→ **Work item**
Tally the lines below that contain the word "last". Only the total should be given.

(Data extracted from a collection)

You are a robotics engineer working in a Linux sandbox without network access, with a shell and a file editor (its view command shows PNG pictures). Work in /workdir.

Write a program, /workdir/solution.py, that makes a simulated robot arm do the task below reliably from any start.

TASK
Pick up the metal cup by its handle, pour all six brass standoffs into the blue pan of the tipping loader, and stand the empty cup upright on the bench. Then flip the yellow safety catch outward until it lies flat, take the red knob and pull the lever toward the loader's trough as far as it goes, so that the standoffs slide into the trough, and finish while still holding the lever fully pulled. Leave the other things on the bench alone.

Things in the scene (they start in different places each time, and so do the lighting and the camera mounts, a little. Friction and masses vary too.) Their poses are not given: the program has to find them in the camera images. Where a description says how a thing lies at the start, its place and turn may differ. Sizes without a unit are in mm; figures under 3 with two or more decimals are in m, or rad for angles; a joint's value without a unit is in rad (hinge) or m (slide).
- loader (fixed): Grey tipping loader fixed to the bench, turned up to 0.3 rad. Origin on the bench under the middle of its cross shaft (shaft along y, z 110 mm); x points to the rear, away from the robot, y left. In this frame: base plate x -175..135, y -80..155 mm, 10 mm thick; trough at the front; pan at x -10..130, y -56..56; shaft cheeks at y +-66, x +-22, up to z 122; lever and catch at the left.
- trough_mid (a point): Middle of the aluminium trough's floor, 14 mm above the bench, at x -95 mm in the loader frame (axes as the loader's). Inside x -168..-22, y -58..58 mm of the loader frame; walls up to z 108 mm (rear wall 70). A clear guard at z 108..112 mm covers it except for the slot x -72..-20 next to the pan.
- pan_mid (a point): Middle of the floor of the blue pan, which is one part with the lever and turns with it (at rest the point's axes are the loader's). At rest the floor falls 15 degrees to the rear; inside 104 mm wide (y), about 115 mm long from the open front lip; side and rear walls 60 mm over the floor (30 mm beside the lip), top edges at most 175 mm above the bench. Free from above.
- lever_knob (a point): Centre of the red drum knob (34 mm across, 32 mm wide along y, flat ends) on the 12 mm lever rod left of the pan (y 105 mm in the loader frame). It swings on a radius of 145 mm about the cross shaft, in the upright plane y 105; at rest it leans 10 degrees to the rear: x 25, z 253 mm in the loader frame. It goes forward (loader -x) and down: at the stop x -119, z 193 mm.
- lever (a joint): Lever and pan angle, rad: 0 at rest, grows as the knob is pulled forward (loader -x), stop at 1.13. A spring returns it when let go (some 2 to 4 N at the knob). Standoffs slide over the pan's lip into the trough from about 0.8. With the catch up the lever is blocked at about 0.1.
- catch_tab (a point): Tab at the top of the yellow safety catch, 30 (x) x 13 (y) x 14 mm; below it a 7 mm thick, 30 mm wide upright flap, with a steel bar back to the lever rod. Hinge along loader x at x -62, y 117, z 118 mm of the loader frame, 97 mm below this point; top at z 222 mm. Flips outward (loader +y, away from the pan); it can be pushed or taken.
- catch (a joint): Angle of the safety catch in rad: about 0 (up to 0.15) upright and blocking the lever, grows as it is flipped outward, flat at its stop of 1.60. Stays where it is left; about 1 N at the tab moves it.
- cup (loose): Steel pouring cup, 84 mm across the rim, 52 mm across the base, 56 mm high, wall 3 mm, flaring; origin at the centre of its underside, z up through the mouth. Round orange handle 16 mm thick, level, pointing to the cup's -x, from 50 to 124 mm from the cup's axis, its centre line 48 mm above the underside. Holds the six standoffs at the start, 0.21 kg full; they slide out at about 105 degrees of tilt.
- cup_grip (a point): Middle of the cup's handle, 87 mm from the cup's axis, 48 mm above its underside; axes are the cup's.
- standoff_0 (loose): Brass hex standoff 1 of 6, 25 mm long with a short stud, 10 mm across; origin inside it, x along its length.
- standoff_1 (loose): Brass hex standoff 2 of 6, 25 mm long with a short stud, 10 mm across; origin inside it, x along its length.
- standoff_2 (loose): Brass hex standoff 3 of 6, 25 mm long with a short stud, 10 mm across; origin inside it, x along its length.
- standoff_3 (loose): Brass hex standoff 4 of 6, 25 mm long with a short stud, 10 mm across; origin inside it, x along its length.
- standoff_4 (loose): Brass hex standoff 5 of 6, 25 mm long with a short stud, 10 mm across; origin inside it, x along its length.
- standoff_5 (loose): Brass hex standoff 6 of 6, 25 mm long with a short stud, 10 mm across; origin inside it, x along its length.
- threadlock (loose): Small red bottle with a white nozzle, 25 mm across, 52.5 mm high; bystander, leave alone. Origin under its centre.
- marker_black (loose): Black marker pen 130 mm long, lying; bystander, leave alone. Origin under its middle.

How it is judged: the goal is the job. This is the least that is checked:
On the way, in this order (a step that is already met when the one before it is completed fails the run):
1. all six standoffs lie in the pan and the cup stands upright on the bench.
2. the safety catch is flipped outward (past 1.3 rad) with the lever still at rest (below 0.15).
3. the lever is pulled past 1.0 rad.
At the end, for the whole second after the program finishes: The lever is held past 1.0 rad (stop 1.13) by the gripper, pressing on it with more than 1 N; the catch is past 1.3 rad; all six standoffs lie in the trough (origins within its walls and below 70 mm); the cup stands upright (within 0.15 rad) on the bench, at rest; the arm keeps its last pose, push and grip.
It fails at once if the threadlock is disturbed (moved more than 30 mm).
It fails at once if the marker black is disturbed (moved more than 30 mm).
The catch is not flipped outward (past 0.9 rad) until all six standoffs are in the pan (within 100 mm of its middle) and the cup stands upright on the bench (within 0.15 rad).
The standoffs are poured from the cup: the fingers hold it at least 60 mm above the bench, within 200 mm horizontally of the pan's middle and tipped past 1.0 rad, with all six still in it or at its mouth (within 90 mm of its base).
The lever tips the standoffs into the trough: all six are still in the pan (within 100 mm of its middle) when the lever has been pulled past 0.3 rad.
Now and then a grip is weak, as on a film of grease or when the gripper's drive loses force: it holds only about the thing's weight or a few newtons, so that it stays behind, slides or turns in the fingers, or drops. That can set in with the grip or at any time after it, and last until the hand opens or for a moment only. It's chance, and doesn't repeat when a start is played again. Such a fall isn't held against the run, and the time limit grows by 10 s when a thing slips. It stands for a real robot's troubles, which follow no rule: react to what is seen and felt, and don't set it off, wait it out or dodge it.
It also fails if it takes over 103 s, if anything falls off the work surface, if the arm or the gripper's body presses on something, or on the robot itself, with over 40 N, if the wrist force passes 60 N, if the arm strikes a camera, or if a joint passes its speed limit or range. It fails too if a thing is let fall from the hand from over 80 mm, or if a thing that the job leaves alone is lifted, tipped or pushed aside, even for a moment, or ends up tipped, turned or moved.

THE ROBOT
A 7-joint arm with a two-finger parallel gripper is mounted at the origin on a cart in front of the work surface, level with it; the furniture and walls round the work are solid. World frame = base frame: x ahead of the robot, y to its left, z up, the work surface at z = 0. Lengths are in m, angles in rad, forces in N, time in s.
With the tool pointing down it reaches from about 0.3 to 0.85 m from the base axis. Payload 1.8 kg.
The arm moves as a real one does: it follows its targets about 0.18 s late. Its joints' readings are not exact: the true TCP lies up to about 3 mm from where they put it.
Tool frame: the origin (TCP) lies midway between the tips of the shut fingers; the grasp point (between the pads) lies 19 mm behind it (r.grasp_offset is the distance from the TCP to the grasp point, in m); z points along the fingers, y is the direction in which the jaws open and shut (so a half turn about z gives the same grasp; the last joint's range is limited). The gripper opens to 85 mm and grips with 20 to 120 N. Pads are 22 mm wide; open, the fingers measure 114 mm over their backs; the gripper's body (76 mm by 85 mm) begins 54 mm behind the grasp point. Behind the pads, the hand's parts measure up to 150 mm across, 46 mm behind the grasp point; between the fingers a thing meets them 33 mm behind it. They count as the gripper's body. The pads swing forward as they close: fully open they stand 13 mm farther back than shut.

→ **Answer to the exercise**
3